In addition to storing the software 185, the SD card 120 may contain additional information in an encrypted format, such as a Media.ID 130, a Device.ID 140, an Auth.ID 150, a User.ID 160, a Reflash.DB 170 and a Unit.ID 180. These files are contained in a secure file system in the SD card and the file system resides on top of the Fat32 files systems (if the operating system of the computing device is Windows based such as, CE, XP or Vista). The Media.ID 130 is a unique serial number (for example, F8237123) assigned to the SD Card during the manufacturing process. In one embodiment, the varies ID files may be separate or combined together.
The Media.ID (further explained below) is used to further develop the Unit.ID 180 and the Auth.ID 150. The Device.ID 140 which is the wireless hardware's (located in the computing device 110) MAC (Media Access Control) address that uniquely identifies the computing device that the software 185 resides on and is used in developing the Unit.ID 180 file. An example of a Device.ID is 00:12:78:36:8F:52.
The Auth.ID 150 contains the Unit.ID 180 and the authentication validity time period and other information explained further below. The User.ID 160 contains the user type (technician, manager, etc.) and the dealer number. The Reflash.DB 170 contains information regarding the reflash of a dealer's software into a vehicle. The dealer's software can include software to run calibrations for tuning the vehicle and other parameters. By keeping count of the reflashes by the dealer, a report can be generated regarding the number of times the reflashes occur for accounting purposes.
As described above, at the beginning of the process a SD card 120 is inserted into a media reader/writer of the computing device 110. The Media.ID serial number is returned by the operating system that includes Windows CE, Windows XP, Linux, Apple OS X, Palm OS, etc. The Media.ID would be valid among the like platform units only. For example, if a Viewsonic PDA is used to initialized the SD card 120, then it would be valid on similar Viewsonic platforms but would not be valid on an HP iPaq PDA, for example. After the serial number is read by the computing device, it is encrypted and stored on a portion of SD card in the file “Media.ID” 130 or included in other files such as the Auth.ID file 150. The decryption key is known to the supplier as the SD card is often bundled with the computing device and shipped by the supplier to the end user. Once this occurs, the SD card is initialized and is valid on all similar hardware platforms. The Media.ID may be in the form of F8237123 or any other format assigned by operating system of the computing device. Once the SD card is initialized, the system 100 can be shipped to the user. The SD card 120 is configured so that the information stored therein cannot be copied or duplicated. The SD card 120 can also contain the software version on the computing device.
At this point, the software can be previously authorized to “fully function” (all modules “unlocked”) or be “partially unlocked” for a period of time. This allows the user to operate the computing device with the software once he receives it but before an authentication event with a remote authentication server can occur. This is beneficial when the user does not currently have access or the ability to communicate with the authentication server. The software can be allowed to function in any of the aforementioned modes (“unlocked” or “partially unlocked”) until a force or periodic authentication is mandated.
Once the user receives the system 100 that includes the computing device and registers the software, the Unit.ID is automatically created on the SD card. The Unit.ID is encrypted using the un-encrypted Media.ID as part of the encryption key. The computing device validates the SD card via the encrypted Media.ID file. If the validation fails, then the registration process will be halted and the user is prompted to replace the SD card with a valid card in order to proceed. Once the SD card is validated, the computing device queries its hardware for the wireless MAC (Media Access Control) address. If the MAC address can't be located or identified, the process is halted and the user is prompted to enable the wireless card or replace the computing device with a Wi-Fi equipped device.
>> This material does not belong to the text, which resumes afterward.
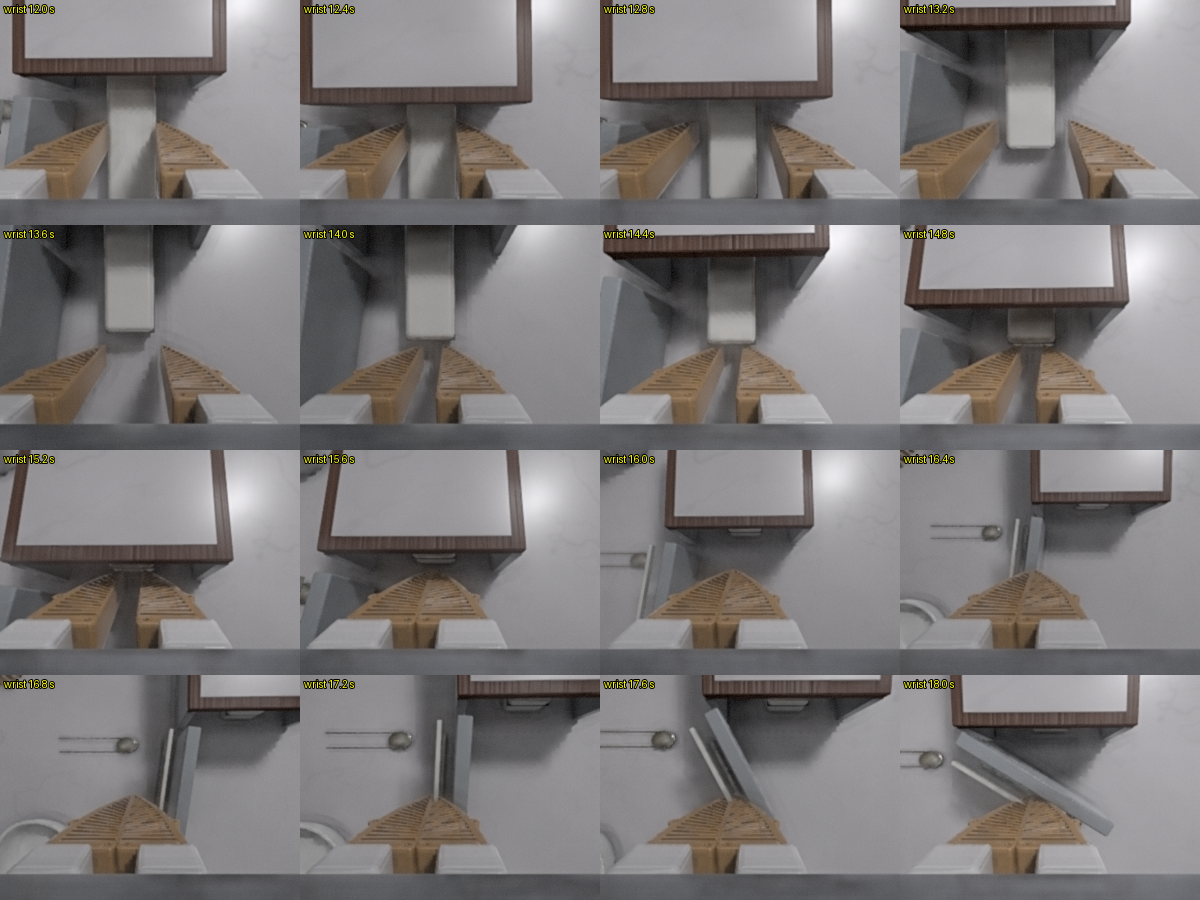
Once the MAC address is determined, an encrypted Unit.ID file is created on the SD card after the MAC address has been registered along with the dealer number. The Unit.ID is created on the Authentication Server (discussed below).
In one embodiment, next the User.ID file is created and encrypted on the SD card. The User.ID file contains the user type and the dealer number. The user type could be a technician, sales person, a manager or any other type of user. The dealer number is the number, previously assigned, of the dealer where the system was shipped or authorized to use the software and the computing device. The dealer number may be previously loaded onto the SD card, assigned by the authentication server, or entered by the user at registration. An example of dealer number is 7080 and the user type is technician.
In one embodiment, next the encrypted file “Auth.ID” is created on the SD card after authentication with the authentication server. The Auth.ID includes the Unit.ID and the Authentication validity time period or the time period in which the diagnostic software is valid and other information discussed further below.

	TABLE 1

	Server Auth.	XJ1157
	Authentication Time Period:	7 Days
	Re-Flash Total Count:	10
	Re-Flash Running Total:	0
	Date and Time of Authentication:	2/20/07 12:32
	Software Total Run Time since last Auth:	26 hours
	Date and Time of Last Software Start:	2/6/07 13:48

Table 1 illustrates one embodiment of the Auth.ID, that includes the Server Authorization Code (server authorizes the software to function and provides an authorization code (ex. XJ1157)); authentication time period, which in this embodiment is seven days (time the software will be active until the next authentication); re-flash count (the number of re-flash that can be performed by the dealer on the vehicles, discussed further below); the re-flash running total (total number of re-flash, can be total number for the card for all time period or for a predetermined period such as authentication time period or any period); date and time of authentication; total run time since last authentication (total software run time since last authentication) and date and time of last start (date and time of last time computing device use).

	TABLE 2

	Server Auth.	1234567890123456
	Authentication Date & Time:	03/16/2007 05:49 PM
	Full Use Valid Until Date & Time:	03/23/2008 05:49 PM
	Limited Use Valid Until Date & Time:	03/30/2007 05:49 PM
	Date and Time of Last Software Start:	03/16/2007 05:51 PM
	Total Run Time (Minutes) since last	10074
	Authentication:
	Reason for Last Authentication:	Expired Reflashes

Table 2 illustrates another embodiment of the Auth.ID file that includes server authentication, authentication date and time; full use valid until date and time (this allows full use of all the software modules available in the software until that date and time, then a reauthentication is required for another full use); limited use valid until date and time (limited use of the software is authorized until that date and time, then a reauthentication is required for another limited use); date and time of last software start; total run time in minutes since last authentication; and reason for last authentication (expired reflash as shown above or reflashes). After the software is authenticated, the software can run on the computing device.
FIG. 3 illustrates a method 300 of validating the software according ton an embodiment of the invention. In operation, upon on start up of the software at step 310, the software, at step 315 determines the validity of the Media.ID file within the secure file system of the inserted SD card. If the SD card is invalid or no 320, then the user is notified and is requested to insert a valid SD card and the software shuts down and is locked down. In this locked down state, the software will not function even in the reduced functionality mode. This acts as a deterrent for unauthorized software copies, SD cards and computing devices. Once a new SD card is inserted, then proceed back to step 315 for validation of the SD card.
If the media check is valid or yes 325, then at step 330, then detect to see if this is a first install. During a first install the Auth.ID file and the User.ID file will not be present. If this is a first install, then the MAC address of the device is determined and stored in the Device.ID file then the user type and the dealer number are written to the User.ID file and an authentication is forced at step 335 (discussed further below). If no 340, then proceed to step 345.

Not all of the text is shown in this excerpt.